Not remarkably, the first trials of alternative fuel were initiated by British air travel leader, Sir Richard Branson, whose Virgin Atlantic began London to Amsterdam flights with restricted biofuel usage in 2008. This was quickly followed by Lufthansa and Air New Zealand who each used various blends of routine fuel and bio derivatives including some from made from jatropha which can grow in soil considered too poor for growing mainstream foods items.
Jatropha is a genus of around 175 succulent plants, shrubs and trees (some are deciduous, like Jatropha curcas), from the household Euphorbiaceae.
In 2007 Goldman Sachs pointed out Jatropha curcas as one of the very best candidates for future biodiesel production. It is resistant to and bugs, and produces seeds consisting of 27-40% oil.
Recently, US aerospace giant Boeing, Brazilian aeronautical significant Embraer and the Sao Paulo state Research Support Foundation moved to perform research and development into using biofuels to power jet airliners. It was reported that Brazilian airlines Azul, Gol, TAM and Trip would act as tactical specialists for the project.
The most current airline to begin experimenting with brand-new fuels is the Alaska Air Group which has actually performed internal US flights using a blend of 80 % petroleum based fuel and 20% biofuel made from cooking oil. This mixture, it is declared, can cut hazardous emissions by 10%.

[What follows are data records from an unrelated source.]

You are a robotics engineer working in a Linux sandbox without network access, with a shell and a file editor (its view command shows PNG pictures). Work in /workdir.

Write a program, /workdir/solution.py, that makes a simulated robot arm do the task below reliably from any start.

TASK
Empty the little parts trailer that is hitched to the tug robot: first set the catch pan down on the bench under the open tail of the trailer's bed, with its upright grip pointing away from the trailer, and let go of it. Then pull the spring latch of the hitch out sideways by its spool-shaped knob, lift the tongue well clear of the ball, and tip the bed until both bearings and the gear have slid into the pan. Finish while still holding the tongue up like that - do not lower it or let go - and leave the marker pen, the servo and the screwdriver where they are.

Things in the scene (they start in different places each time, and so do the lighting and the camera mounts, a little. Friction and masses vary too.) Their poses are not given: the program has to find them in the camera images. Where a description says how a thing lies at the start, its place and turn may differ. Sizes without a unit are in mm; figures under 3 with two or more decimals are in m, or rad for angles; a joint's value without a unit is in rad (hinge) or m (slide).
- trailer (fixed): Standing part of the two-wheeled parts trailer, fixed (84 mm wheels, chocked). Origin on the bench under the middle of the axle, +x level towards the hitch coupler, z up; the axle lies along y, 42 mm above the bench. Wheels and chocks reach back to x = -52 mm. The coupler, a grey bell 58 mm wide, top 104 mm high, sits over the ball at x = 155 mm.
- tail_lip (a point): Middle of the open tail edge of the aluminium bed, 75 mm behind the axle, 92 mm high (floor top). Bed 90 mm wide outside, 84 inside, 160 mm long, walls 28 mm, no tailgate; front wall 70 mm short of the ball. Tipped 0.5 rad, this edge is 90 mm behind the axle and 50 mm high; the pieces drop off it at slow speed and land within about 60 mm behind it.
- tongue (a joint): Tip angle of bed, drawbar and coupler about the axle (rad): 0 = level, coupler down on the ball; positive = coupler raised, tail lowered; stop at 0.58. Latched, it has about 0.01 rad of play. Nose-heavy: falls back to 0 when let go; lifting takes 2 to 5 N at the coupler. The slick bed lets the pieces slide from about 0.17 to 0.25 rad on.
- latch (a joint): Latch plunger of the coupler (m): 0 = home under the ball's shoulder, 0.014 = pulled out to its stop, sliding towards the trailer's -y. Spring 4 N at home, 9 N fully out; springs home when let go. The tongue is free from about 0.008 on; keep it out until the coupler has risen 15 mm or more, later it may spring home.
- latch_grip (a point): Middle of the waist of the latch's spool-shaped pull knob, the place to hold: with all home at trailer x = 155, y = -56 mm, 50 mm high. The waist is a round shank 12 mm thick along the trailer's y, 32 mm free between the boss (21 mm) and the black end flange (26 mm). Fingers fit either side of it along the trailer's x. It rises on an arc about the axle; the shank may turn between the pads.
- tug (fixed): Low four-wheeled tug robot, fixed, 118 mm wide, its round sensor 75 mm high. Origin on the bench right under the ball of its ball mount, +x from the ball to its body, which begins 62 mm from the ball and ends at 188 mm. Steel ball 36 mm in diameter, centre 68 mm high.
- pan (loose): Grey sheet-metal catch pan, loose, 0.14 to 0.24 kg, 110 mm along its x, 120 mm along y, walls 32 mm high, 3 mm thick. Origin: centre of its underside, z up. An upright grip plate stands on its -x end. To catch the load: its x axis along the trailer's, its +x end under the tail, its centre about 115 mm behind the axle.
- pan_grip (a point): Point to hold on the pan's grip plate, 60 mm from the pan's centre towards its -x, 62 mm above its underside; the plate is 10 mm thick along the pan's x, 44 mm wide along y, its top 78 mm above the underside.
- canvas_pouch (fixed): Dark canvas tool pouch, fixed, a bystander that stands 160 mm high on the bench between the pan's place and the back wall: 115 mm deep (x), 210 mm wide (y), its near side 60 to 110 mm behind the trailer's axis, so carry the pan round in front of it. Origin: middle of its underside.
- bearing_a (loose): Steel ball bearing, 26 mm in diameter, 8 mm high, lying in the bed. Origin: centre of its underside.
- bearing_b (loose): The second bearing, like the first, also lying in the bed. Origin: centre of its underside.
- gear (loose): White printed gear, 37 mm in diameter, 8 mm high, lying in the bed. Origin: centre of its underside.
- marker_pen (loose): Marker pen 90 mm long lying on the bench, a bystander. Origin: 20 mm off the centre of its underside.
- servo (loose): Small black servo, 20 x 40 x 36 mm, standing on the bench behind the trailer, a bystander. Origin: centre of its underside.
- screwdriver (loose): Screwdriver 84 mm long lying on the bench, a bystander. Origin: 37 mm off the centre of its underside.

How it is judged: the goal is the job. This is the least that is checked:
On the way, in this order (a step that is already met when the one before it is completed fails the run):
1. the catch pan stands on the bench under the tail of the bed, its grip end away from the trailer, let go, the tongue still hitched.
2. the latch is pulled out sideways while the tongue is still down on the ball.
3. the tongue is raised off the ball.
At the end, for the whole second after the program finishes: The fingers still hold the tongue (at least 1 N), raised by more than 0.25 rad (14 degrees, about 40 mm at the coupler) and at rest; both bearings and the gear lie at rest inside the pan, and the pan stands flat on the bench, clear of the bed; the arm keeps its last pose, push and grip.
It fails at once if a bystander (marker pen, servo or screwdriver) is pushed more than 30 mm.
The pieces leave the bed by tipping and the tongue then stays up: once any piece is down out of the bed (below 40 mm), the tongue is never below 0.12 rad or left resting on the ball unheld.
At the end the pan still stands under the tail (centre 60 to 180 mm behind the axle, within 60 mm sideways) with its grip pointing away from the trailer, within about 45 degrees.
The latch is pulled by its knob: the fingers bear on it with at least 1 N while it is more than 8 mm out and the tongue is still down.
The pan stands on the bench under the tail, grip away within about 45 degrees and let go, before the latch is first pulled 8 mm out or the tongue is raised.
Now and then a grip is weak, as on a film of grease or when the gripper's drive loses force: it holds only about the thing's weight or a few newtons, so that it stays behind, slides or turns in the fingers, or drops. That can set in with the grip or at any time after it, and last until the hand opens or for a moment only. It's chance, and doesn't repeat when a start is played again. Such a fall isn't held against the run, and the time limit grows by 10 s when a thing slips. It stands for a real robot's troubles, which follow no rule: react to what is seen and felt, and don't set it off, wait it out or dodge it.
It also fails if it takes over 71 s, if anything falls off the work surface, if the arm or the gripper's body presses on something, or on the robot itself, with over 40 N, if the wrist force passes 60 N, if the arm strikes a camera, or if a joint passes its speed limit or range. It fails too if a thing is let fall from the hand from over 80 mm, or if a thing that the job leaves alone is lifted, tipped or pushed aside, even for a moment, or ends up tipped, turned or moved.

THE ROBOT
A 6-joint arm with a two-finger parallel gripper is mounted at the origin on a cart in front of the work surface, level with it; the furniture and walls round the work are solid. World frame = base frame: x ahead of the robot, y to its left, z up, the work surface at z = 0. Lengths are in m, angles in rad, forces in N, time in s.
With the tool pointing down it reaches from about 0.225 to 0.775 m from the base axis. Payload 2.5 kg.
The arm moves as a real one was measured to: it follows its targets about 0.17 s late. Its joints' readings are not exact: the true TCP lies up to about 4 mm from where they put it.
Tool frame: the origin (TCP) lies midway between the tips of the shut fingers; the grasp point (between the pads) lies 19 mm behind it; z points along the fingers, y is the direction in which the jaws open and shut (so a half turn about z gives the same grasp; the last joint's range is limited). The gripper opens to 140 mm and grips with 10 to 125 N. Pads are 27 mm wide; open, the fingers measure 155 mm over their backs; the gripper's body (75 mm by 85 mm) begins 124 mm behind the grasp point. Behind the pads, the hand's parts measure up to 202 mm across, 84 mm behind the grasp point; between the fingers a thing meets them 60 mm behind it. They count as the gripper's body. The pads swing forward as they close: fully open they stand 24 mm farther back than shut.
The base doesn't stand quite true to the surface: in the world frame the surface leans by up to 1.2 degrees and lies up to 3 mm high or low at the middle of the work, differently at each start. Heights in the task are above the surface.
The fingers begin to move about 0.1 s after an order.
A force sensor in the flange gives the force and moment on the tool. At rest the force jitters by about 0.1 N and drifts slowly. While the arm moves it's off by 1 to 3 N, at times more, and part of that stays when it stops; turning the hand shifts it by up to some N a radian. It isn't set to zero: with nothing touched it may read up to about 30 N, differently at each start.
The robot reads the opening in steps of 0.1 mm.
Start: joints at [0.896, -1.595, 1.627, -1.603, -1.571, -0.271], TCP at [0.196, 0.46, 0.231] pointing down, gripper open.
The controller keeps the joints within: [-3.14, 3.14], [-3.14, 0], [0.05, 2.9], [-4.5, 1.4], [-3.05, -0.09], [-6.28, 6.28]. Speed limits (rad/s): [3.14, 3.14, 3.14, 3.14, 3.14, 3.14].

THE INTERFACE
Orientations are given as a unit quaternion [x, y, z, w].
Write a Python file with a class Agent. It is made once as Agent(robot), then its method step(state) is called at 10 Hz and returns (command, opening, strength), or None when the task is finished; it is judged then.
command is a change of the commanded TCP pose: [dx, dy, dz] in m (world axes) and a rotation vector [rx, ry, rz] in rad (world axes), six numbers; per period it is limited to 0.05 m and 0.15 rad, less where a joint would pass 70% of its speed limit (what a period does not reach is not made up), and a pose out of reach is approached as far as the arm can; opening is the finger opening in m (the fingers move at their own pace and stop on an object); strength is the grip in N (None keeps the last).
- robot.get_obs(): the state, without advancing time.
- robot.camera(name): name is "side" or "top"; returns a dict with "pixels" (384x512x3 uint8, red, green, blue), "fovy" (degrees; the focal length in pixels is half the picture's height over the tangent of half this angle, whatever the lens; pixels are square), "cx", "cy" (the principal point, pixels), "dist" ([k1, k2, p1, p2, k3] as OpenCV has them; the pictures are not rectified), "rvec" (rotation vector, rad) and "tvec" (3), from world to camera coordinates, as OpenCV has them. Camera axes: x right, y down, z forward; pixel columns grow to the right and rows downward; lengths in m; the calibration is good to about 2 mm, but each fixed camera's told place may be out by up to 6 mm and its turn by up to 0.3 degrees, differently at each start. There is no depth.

One really motivating advancement has actually been the move far from biofuels which complete head on with food consumers thereby avoiding a price spiral. Not so long earlier, a rise in use of biofuels in cars triggered a spike in maize prices as US farmers diverted excessive corn to fuel processing.
Hopefully in the future, airline companies and drivers will focus biofuel intake on non-food sources such as jatropha curcas and algae. It would be a combined blessing indeed if some people ended up starving simply to satisfy somebody else's green credentials.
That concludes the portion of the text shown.